In high-risk NHL treatment protocols, HiDAC is commonly used at a dose of 3 g/m². Neurotoxicity, although rare, is a potentially devastating adverse effect that may present as acute cerebellar toxicity or cerebral dysfunction.² In a small cohort study, cases of cerebral toxicity and paraplegia were reported following intravenous HiDAC and intrathecal cytarabine administration.¹⁰ Neurotoxicity typically begins 6 to 8 days after administration of HiDAC and may persist for 3 to 14 days.² It is believed that increased levels of cytarabine metabolites in the CNS are responsible for this toxicity.³

Pathologically, the loss of Purkinje cells in the cerebellar hemispheres and vermis has been identified as a hallmark of cytarabine-induced neurotoxicity. Additionally, peripheral neuropathy may result from direct cytotoxic effects on axonal and myelin metabolism.^{3, 11, 12} Several cases in the literature describe successful treatment of cytarabine-induced neurotoxicity either through discontinuation of the drug, plasmapheresis, or corticosteroid therapy alone.¹³ In a case series published by Dotson and Jamil¹⁴, two patients who developed neurotoxicity after HiDAC were successfully treated with corticosteroids.

In our case, CNS metastasis was initially considered, as the patient developed diplopia five days after receiving a chemotherapy regimen including HiDAC. However, CSF cytology obtained via intrathecal therapy revealed no malignant cells. Given this, cerebral diffusion MRI was performed, which revealed leukoencephalomalacic lesions suggestive of chemotherapy-related toxicity rather than metastatic disease.

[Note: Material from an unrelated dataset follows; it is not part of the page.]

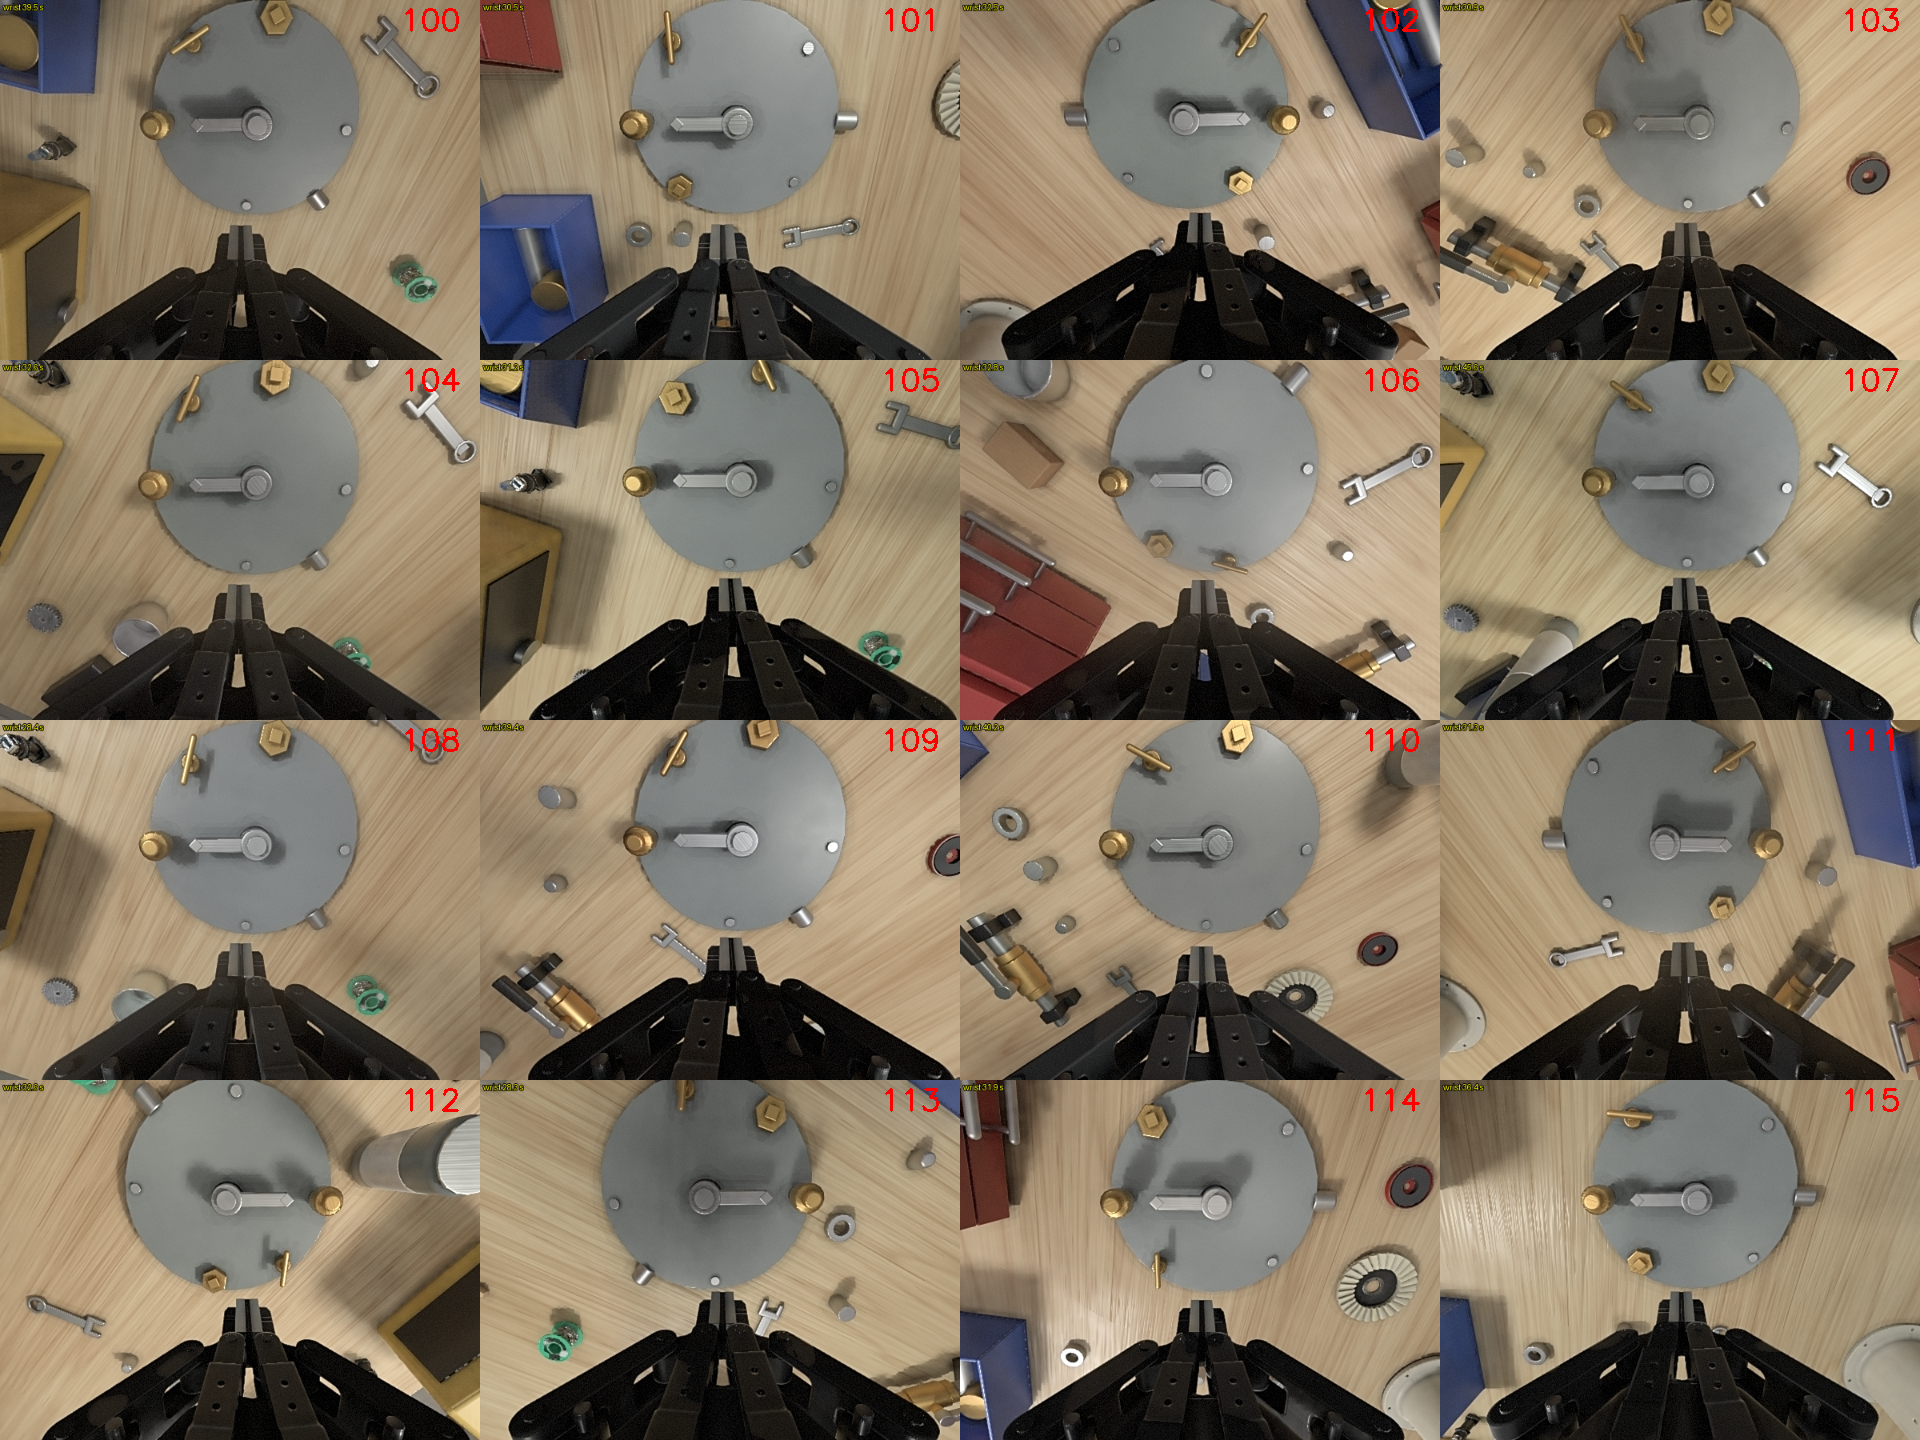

When evaluating the chemotherapy protocol for drug-induced neurotoxicity, cytarabine was identified as the causative agent, as the patient developed diplopia only after receiving HiDAC. The patient was treated with pulsed intravenous methylprednisolone for three days, followed by gradual tapering. A follow-up cerebral MRI at the end of one month showed more than 90% regression of the lesions, and the normalization of the visual field. The resolution of diplopia and imaging findings strongly supports the efficacy of corticosteroid therapy in treating cytarabine-induced neurotoxicity.

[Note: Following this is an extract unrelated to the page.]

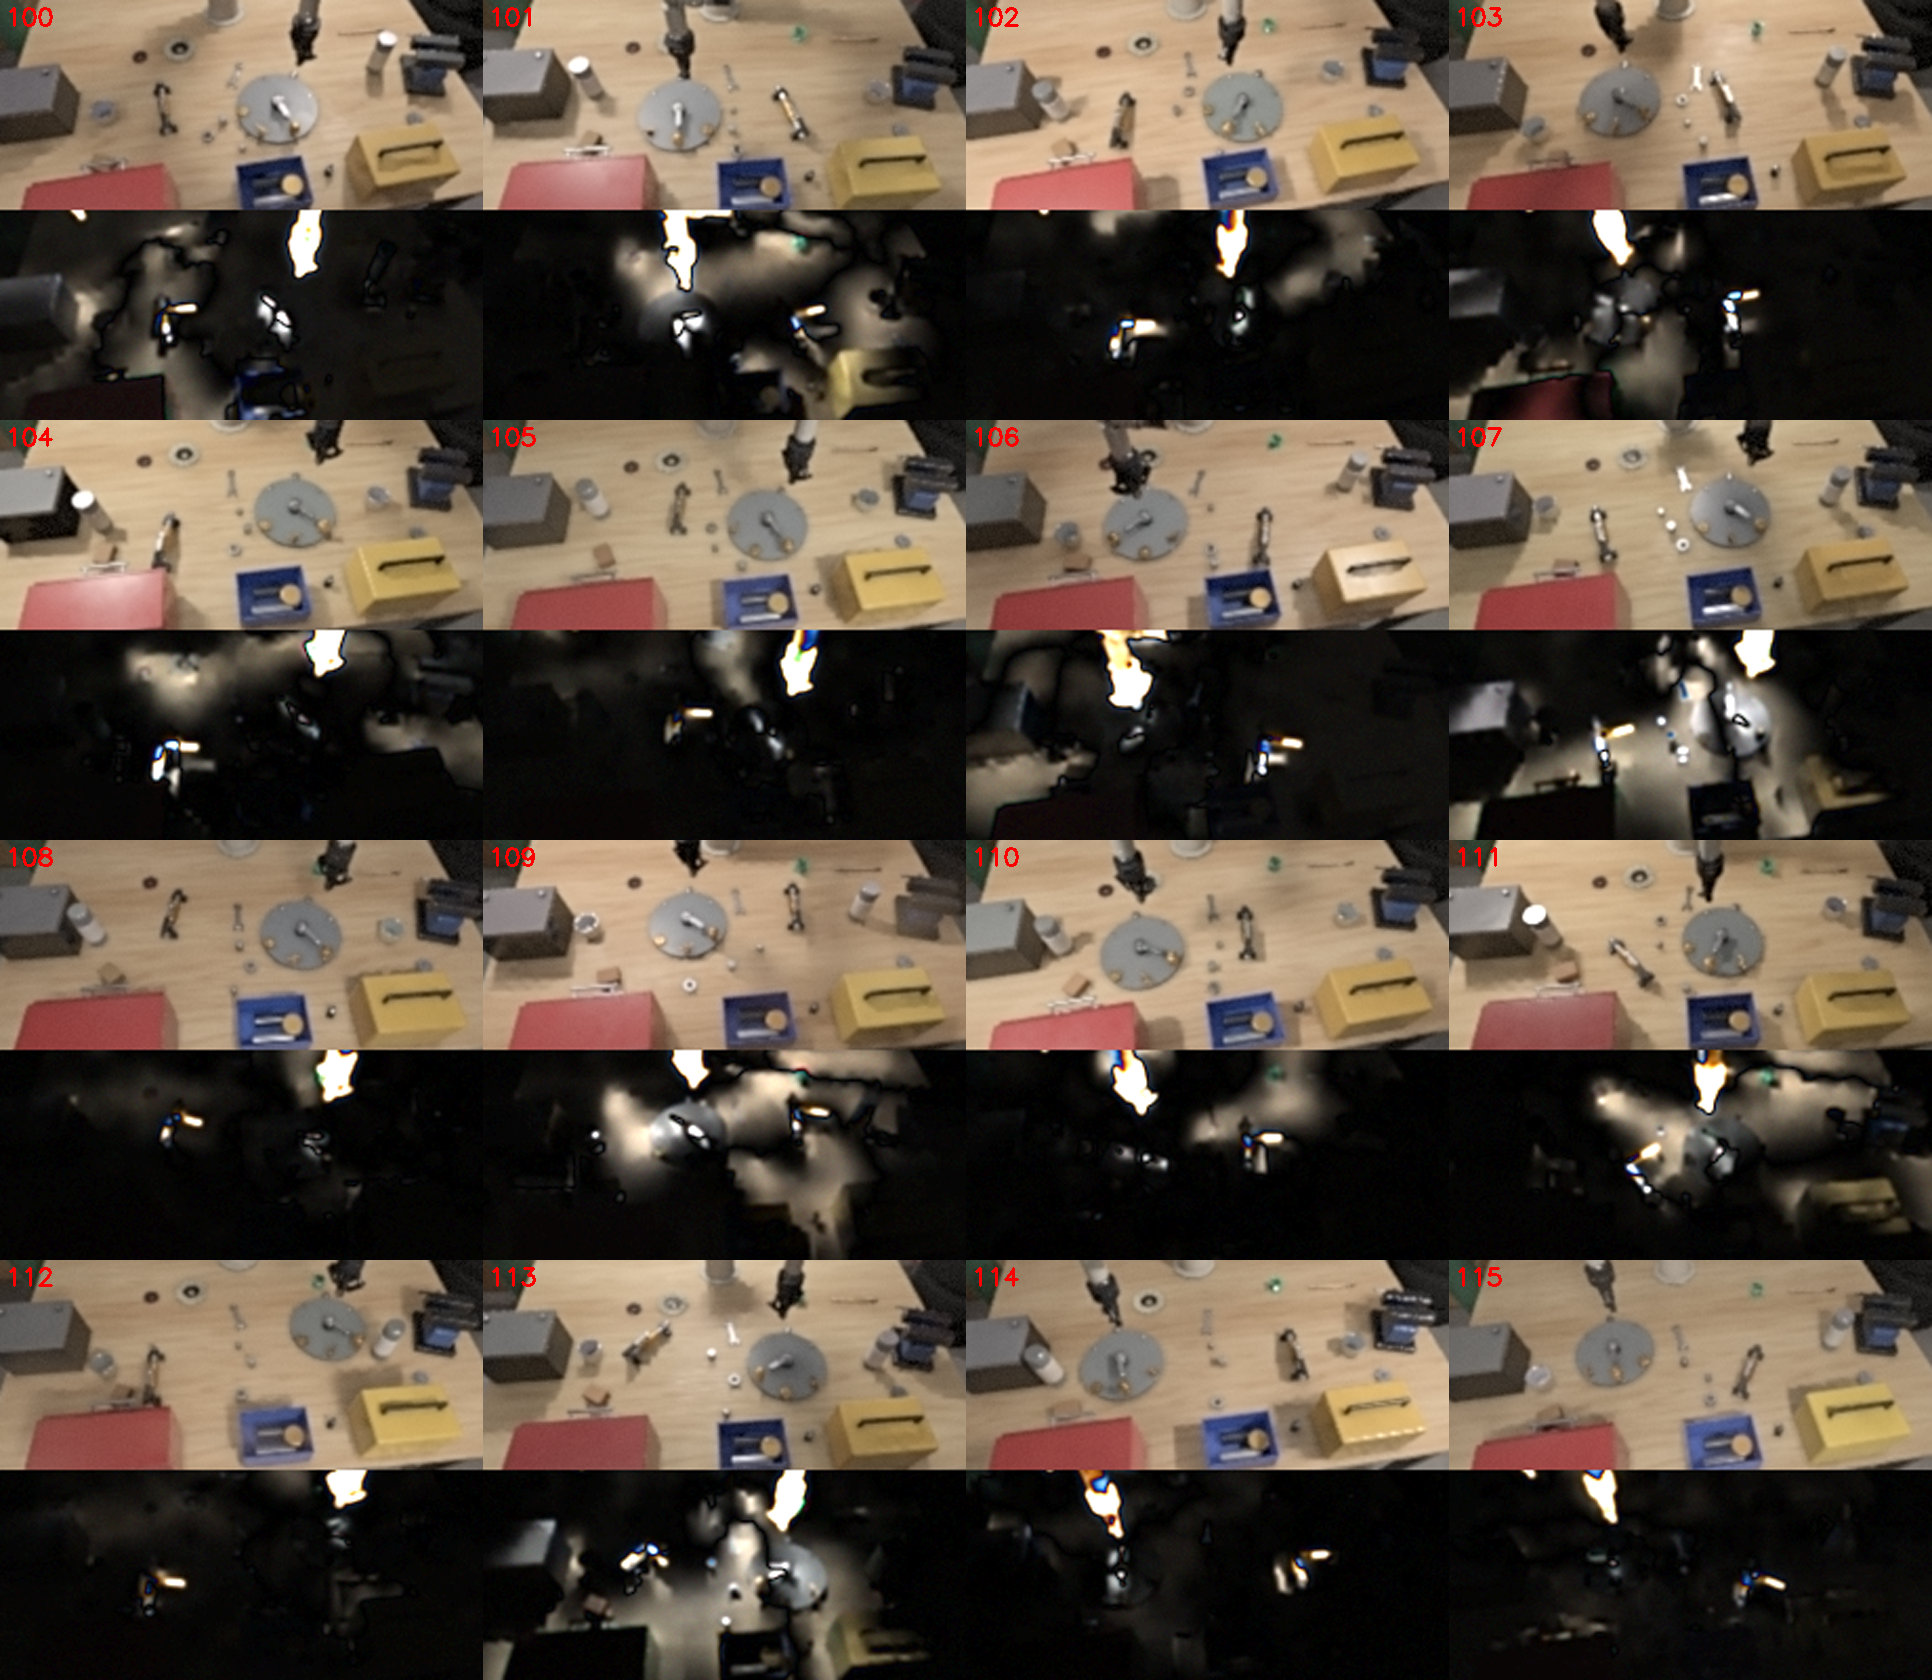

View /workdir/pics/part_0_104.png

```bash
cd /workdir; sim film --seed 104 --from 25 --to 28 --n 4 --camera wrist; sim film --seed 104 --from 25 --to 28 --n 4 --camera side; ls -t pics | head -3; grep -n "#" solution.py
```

To the best of our knowledge, this case has no direct equivalent in the current literature. It represents the first pediatric case of drug-induced neurotoxicity from cytarabine successfully treated with corticosteroids. Previously reported cases involved only minor white matter lesions.¹⁴ In contrast, our patient exhibited multiple, widespread MRI-documented lesions, with complete clinical and radiological recovery.

Conclusion

In conclusion, this case highlights a rare but critical complication of HiDAC and demonstrates the potential of corticosteroids as an effective treatment option for cytarabine-induced neurotoxicity in pediatric patients. As such, it adds valuable insight to the existing literature and may serve as a reference for managing similar complications in future cases.